Dem verstorbenen Altkanzler Helmut Schmidt wird das Zitat nachgesagt: „Wer Visionen hat, der sollte zum Arzt gehen“. Das ist eine ziemlich traurige Auffassung von Politik und allenfalls während einer Phase der Krisenbewältigung erträglich, in der Politik auf Ereignisse reagieren muss, die sie selbst nicht herbeigeführt hat oder kontrollieren kann. Schon eine ganze Weile scheint sich die gegenwärtige Bundeskanzlerin in einem solchen Krisenbewältigungsmodus zu befinden. Mit ihrem nüchternen Pragmatismus hat sie das Land schon durch etliche Krisen steuern müssen. Und oft hat sie dabei gute Lösungen gefunden: Atomausstieg und Bankenrettung, Europa- und Euro-Stabilisierung und schließlich die Bewältigung der Flüchtlingskrise.

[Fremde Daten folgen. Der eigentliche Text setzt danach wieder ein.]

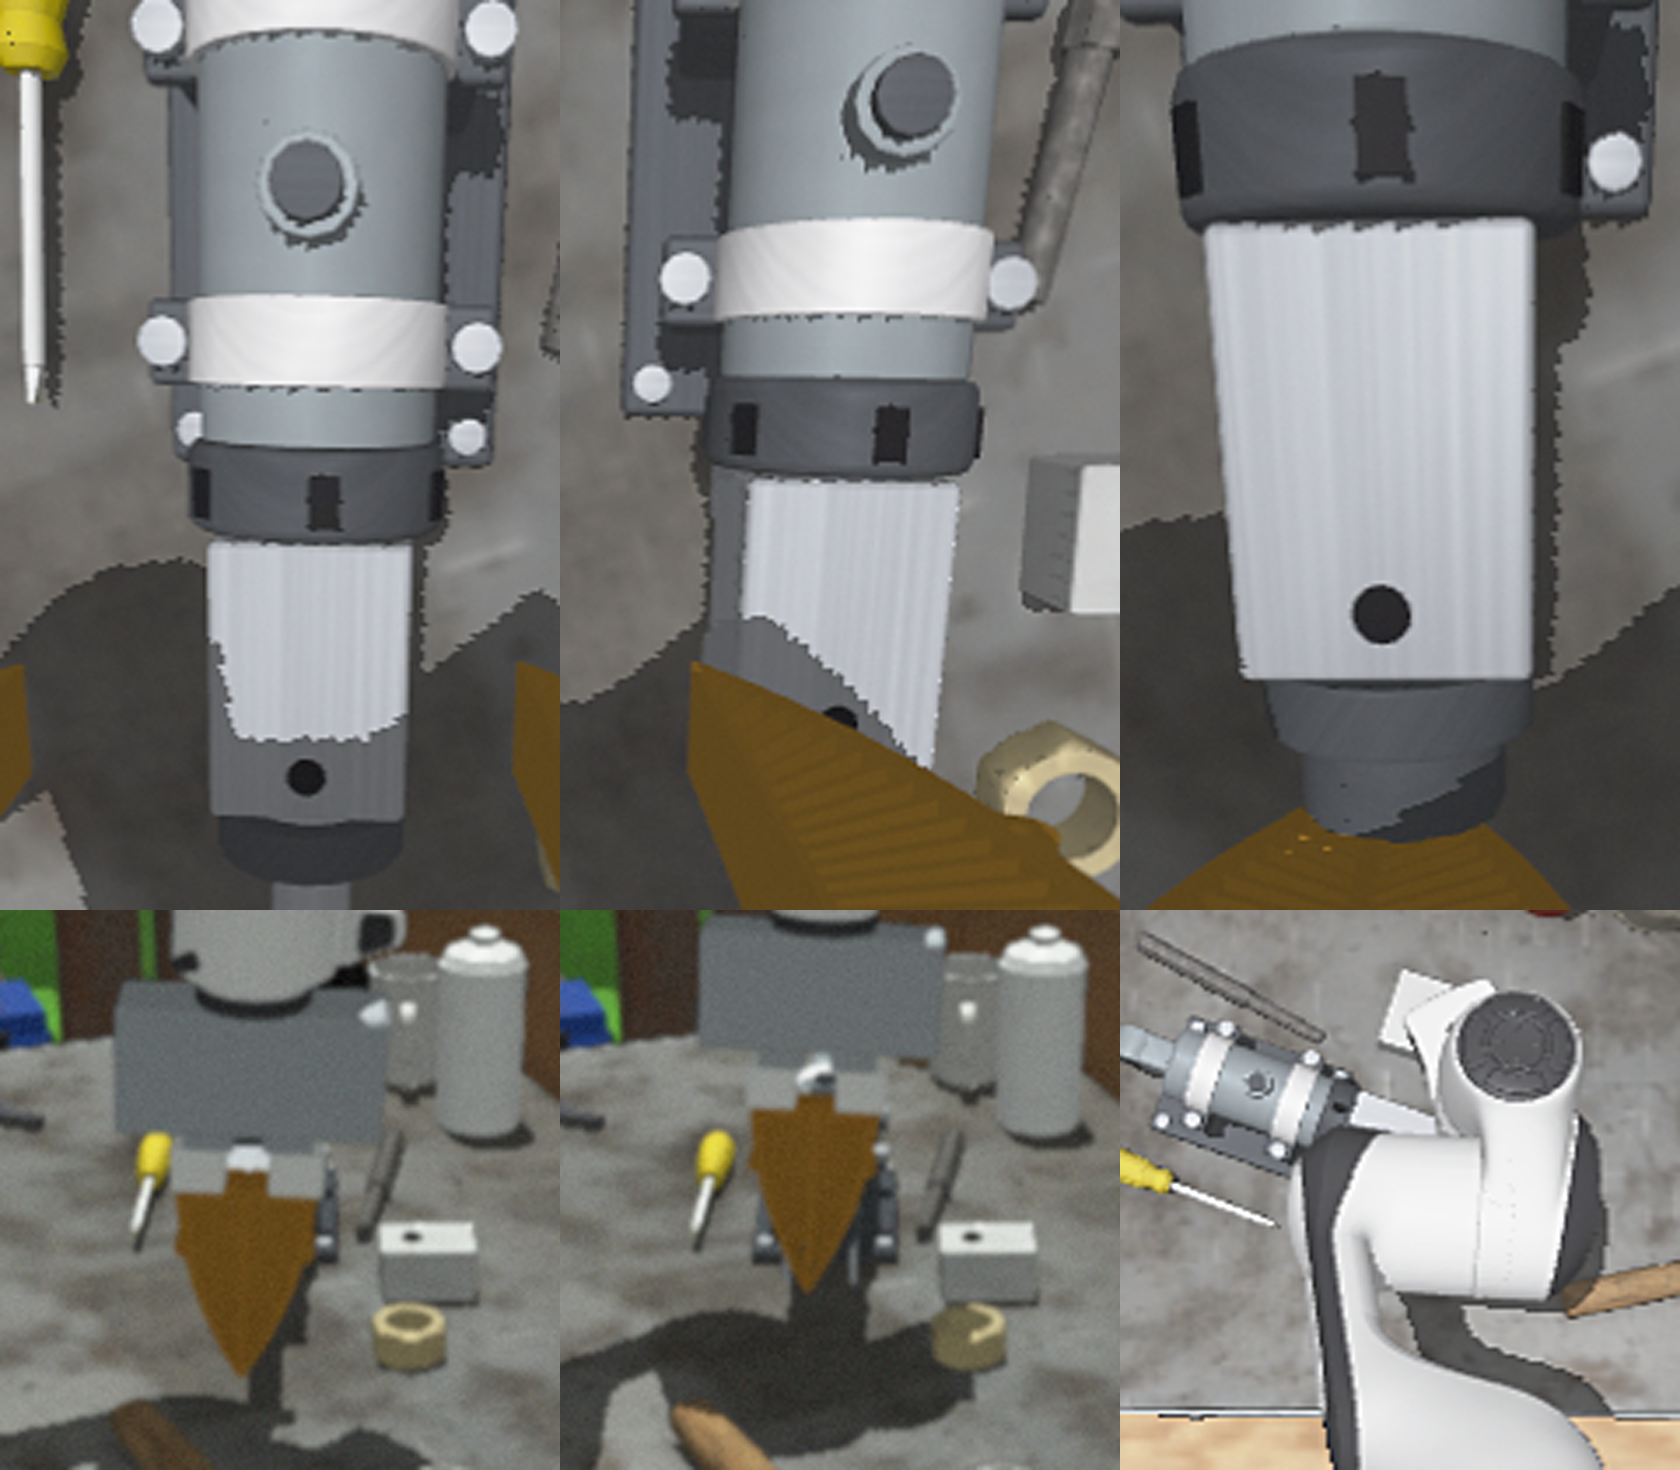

Gefühlt hat Angela Merkel das letzte Mal auf dem Leipziger CDU-Parteitag 2003 offen gesagt, was sie will: Sie wollte eins der sozialen Sicherungssysteme, nämlich die Krankenversicherung, vom Lohn abkoppeln und die Beiträge als eine Art Kopfprämie erheben. Das hätte sie beinahe den Wahlerfolg im Jahr 2005 gekostet. Seither geht sie, gelinde gesagt, sehr vorsichtig mit Visionen um, wenn man von dem „Wir schaffen das“ absieht. Wir Wähler, nicht nur in Deutschland, brauchen aber Visionen. Das heißt Ideen und Vorgaben, wo es künftig wirtschaftlich und politisch langgehen soll. In der Klimapolitik beispielsweise ist eine solche Vision weltweit verbindlich beschlossen worden: Wir wollen die Klimaerwärmung auf zwei Grad begrenzen. Das ist ein Ziel, hinter dem sich viele Menschen in der ganzen Welt versammeln können. Und ganz gewiss ist auch: Menschen versammeln sich gern hinter einer Idee. Sie sind nicht nur gern gegen alles Mögliche, sie möchten auch gern für etwas sein.

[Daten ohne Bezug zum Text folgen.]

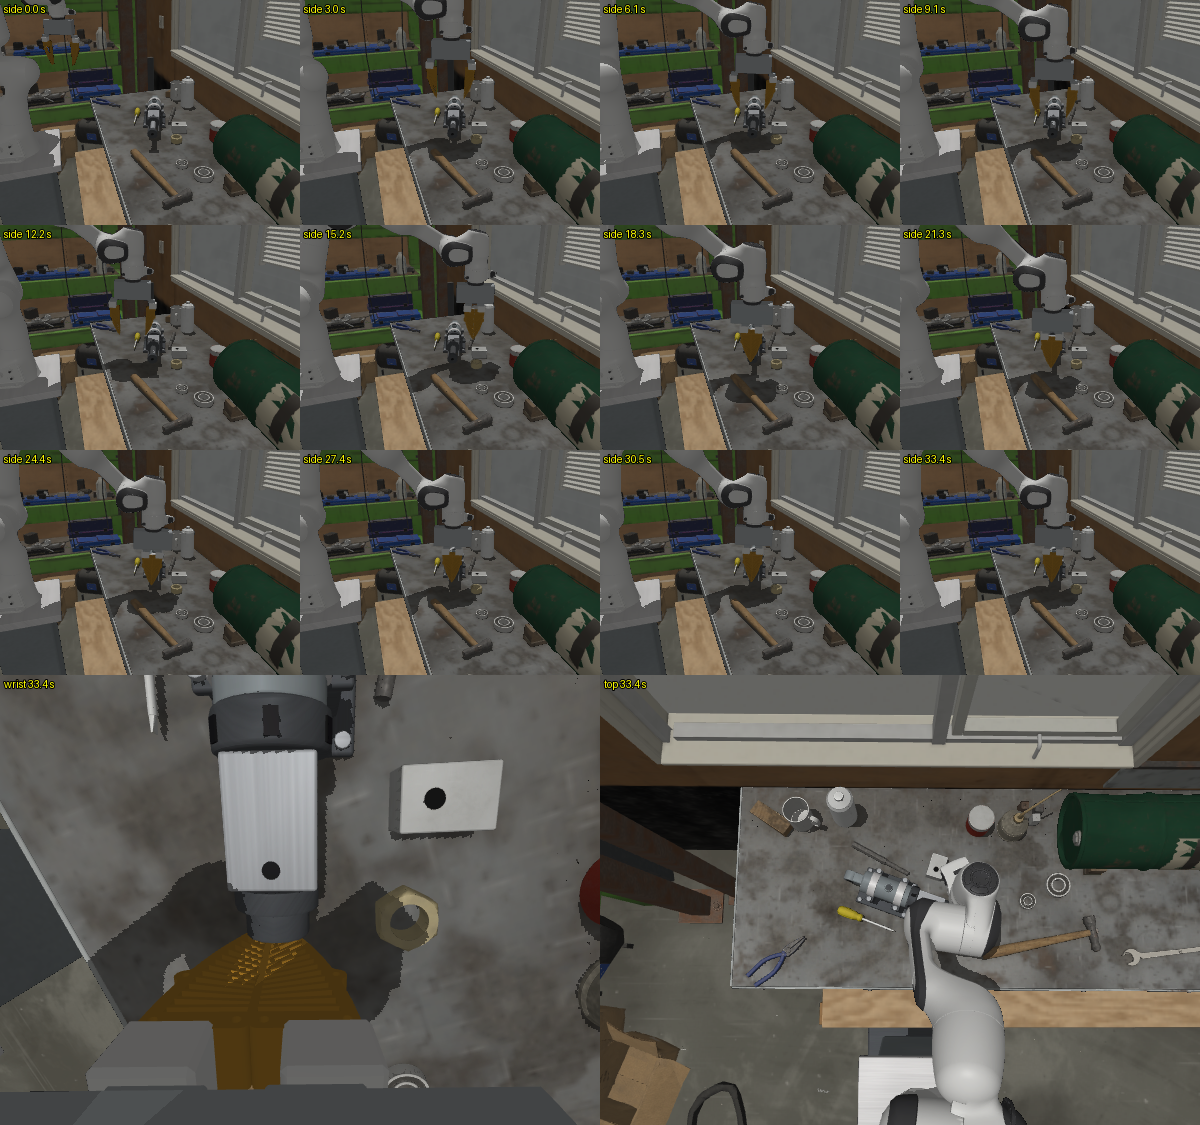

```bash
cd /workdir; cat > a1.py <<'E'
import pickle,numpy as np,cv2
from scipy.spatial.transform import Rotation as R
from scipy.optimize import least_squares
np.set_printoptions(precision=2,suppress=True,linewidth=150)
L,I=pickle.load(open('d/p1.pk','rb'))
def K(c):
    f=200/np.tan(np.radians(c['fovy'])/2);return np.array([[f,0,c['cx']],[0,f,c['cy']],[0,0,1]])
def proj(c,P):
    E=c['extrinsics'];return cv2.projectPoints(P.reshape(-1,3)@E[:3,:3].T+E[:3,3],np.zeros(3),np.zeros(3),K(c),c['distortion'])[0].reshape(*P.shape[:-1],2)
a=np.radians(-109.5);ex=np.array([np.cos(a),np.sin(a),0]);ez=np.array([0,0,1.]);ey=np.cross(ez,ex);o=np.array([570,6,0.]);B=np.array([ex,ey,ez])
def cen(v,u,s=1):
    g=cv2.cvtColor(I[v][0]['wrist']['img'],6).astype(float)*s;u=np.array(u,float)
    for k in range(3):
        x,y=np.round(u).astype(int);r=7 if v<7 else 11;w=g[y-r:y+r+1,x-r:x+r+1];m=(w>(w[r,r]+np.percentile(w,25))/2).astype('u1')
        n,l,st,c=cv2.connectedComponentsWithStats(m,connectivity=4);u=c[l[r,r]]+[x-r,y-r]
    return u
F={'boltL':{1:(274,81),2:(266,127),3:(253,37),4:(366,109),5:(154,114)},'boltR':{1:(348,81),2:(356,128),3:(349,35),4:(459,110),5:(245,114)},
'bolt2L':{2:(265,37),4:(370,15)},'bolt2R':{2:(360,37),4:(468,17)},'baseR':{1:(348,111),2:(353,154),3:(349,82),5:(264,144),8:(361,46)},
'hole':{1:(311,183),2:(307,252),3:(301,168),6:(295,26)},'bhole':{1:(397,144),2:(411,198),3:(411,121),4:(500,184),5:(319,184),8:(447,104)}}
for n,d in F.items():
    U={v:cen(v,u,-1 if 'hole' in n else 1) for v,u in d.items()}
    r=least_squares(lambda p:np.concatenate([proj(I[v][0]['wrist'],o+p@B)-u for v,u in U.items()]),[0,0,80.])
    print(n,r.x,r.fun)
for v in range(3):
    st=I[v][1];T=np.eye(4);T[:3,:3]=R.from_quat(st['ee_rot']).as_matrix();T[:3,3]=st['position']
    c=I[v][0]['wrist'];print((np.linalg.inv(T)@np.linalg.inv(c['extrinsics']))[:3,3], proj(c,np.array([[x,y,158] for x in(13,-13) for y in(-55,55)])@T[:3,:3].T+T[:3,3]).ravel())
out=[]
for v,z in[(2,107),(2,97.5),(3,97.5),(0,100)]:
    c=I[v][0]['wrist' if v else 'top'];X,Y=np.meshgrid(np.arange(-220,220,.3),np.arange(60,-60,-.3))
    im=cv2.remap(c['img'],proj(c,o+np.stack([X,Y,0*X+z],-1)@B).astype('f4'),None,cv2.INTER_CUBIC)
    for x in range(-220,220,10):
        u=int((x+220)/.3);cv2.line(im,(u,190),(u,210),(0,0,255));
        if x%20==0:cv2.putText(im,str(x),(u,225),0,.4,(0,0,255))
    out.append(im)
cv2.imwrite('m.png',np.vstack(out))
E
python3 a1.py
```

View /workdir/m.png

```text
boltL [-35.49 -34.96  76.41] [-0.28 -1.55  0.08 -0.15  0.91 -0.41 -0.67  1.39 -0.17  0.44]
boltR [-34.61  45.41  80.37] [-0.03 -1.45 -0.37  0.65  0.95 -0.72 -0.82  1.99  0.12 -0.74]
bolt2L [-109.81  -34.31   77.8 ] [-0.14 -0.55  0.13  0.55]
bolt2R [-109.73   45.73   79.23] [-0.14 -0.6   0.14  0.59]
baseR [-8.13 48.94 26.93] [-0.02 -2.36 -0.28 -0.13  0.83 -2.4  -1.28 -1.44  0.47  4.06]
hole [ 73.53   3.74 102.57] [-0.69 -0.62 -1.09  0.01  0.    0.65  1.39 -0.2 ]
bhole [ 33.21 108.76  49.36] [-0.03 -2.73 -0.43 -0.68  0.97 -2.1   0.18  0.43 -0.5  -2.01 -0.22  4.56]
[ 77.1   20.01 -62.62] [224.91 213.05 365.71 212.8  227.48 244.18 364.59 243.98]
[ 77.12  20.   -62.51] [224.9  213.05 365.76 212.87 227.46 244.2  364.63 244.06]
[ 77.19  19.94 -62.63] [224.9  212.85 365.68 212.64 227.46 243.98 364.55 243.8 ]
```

Das Klimaziel hätte zugleich eine andere weitreichende Bedeutung. In der neoliberalen Ära kannte die Wirtschaft eigentlich fast nur das eigene, selbst gesteckte Ziel der Gewinnmaximierung. Dem wurde alles andere untergeordnet, damit die Aktienkurse steigen. Das Klimaziel setzt dem Gewinnmaximierungsziel etwas entgegen, etwas Politisches. Daran aber scheint die Politik derzeit selbst noch nicht so recht zu glauben. Jedenfalls dann nicht, wenn man Kommentatoren ernst nimmt, die zu wissen glauben, wie eine große Koalition doch gut werden kann.

Ja doch, Europa muss umgebaut werden, damit es Zukunft hat. Und: Ja doch, es muss viel in die Infrastruktur investiert werden. Aber ob und wie das Steuersystem reformiert werden soll oder ob Teilzeitarbeiter ein Recht auf Rückkehr auf Vollzeitstellen bekommen sollen, das ist viel zu kleinklein gedacht um Menschen zu begeistern. Letzteres wäre aber notwendig, um die Erosion der Volksparteien und den Aufstieg von Populisten zu bremsen oder gar aufzuhalten.

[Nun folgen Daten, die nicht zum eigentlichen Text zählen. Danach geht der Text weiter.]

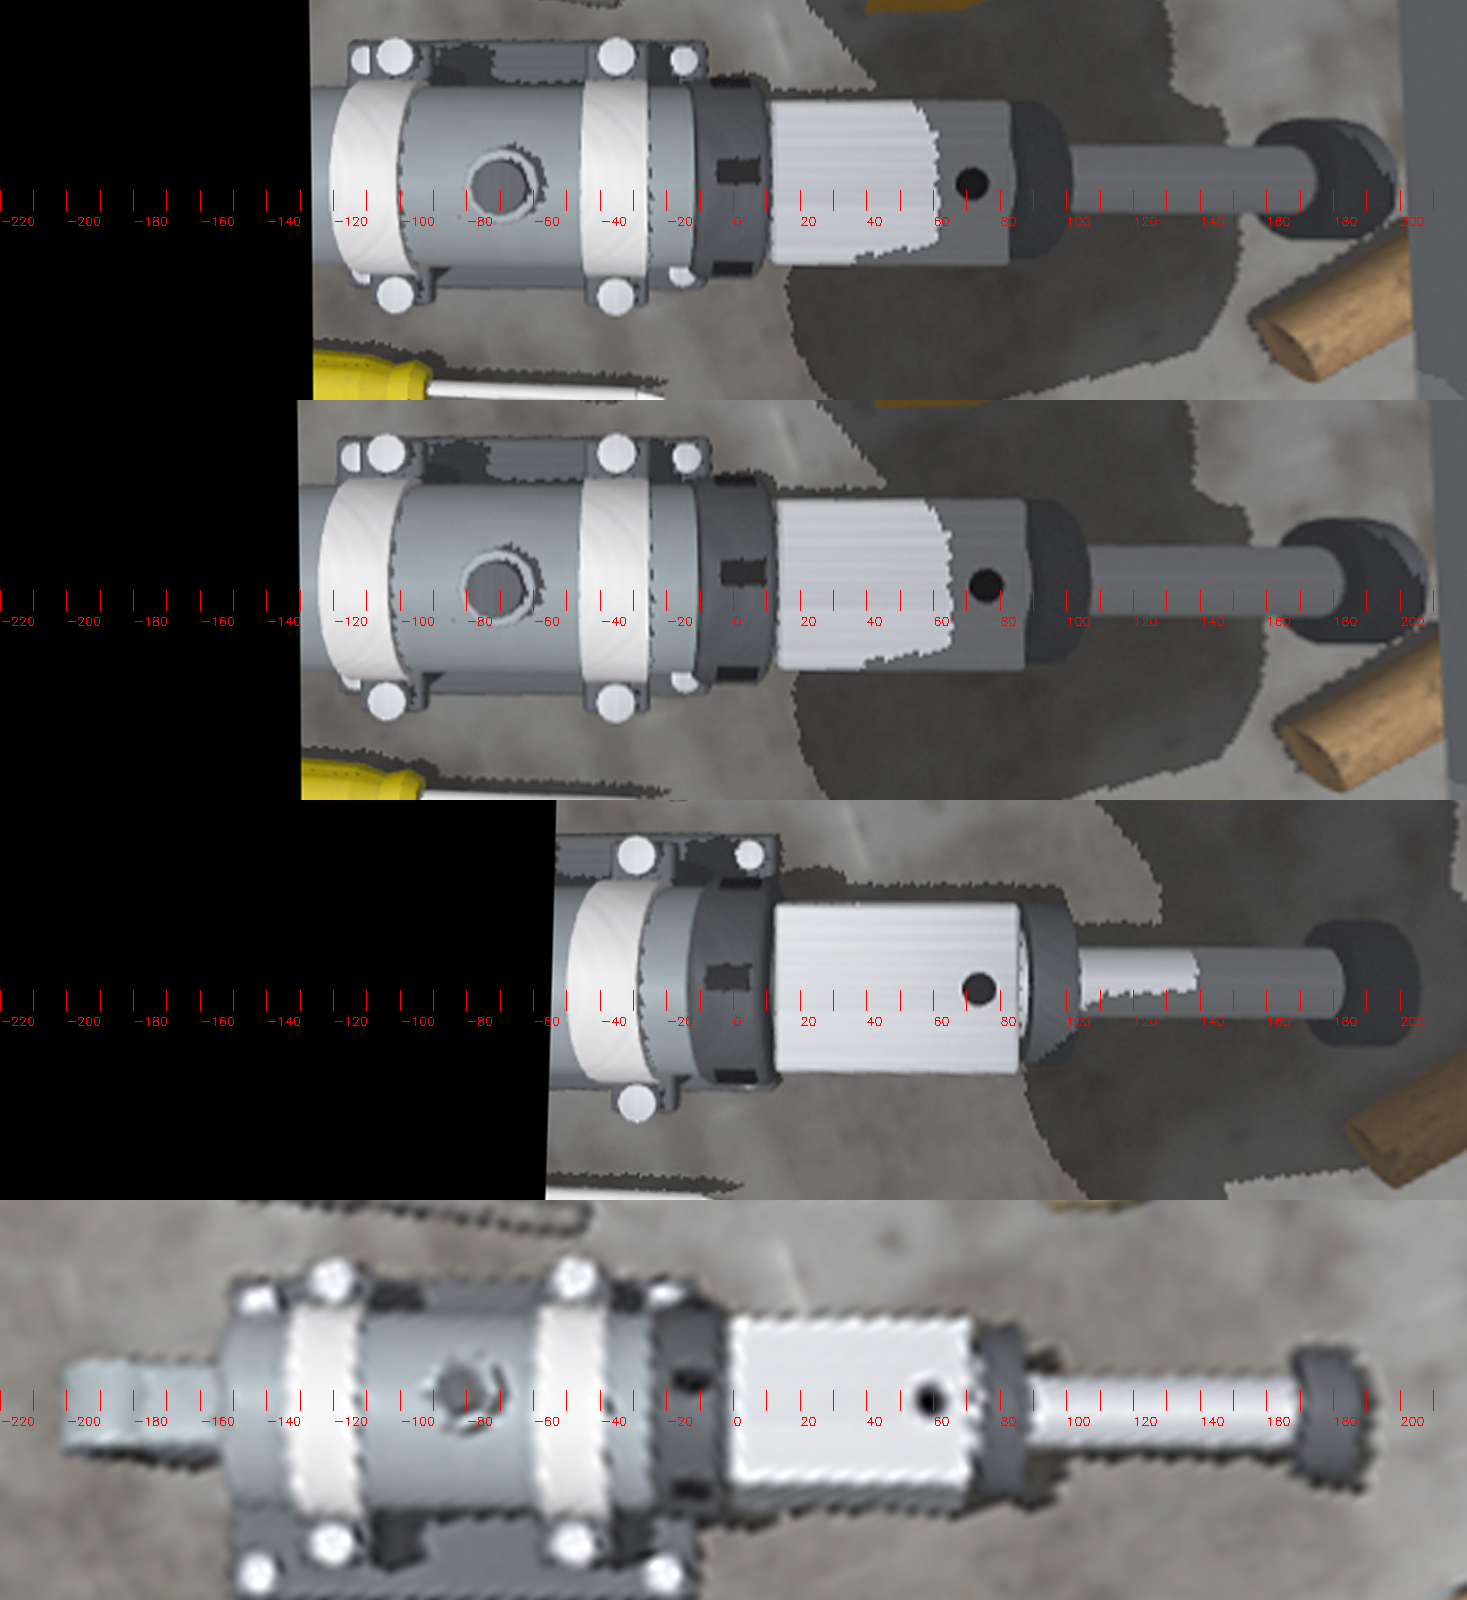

Die Wirtschaft spielt bei alledem stets eine tragende Rolle. Überlässt man sie sich selbst, formuliert sie eigene eigennützige Ziele. Wer aber begreift, dass Wirtschaft eigentlich eine Methode ist, den Menschen ein erträgliches, wenn nicht gutes Leben zu ermöglichen, der muss ihr politisch und demokratisch formulierte Ziele vorgeben, auch wenn dies Visionen sind. Schließlich ist gerade Wunschzettel-Zeit.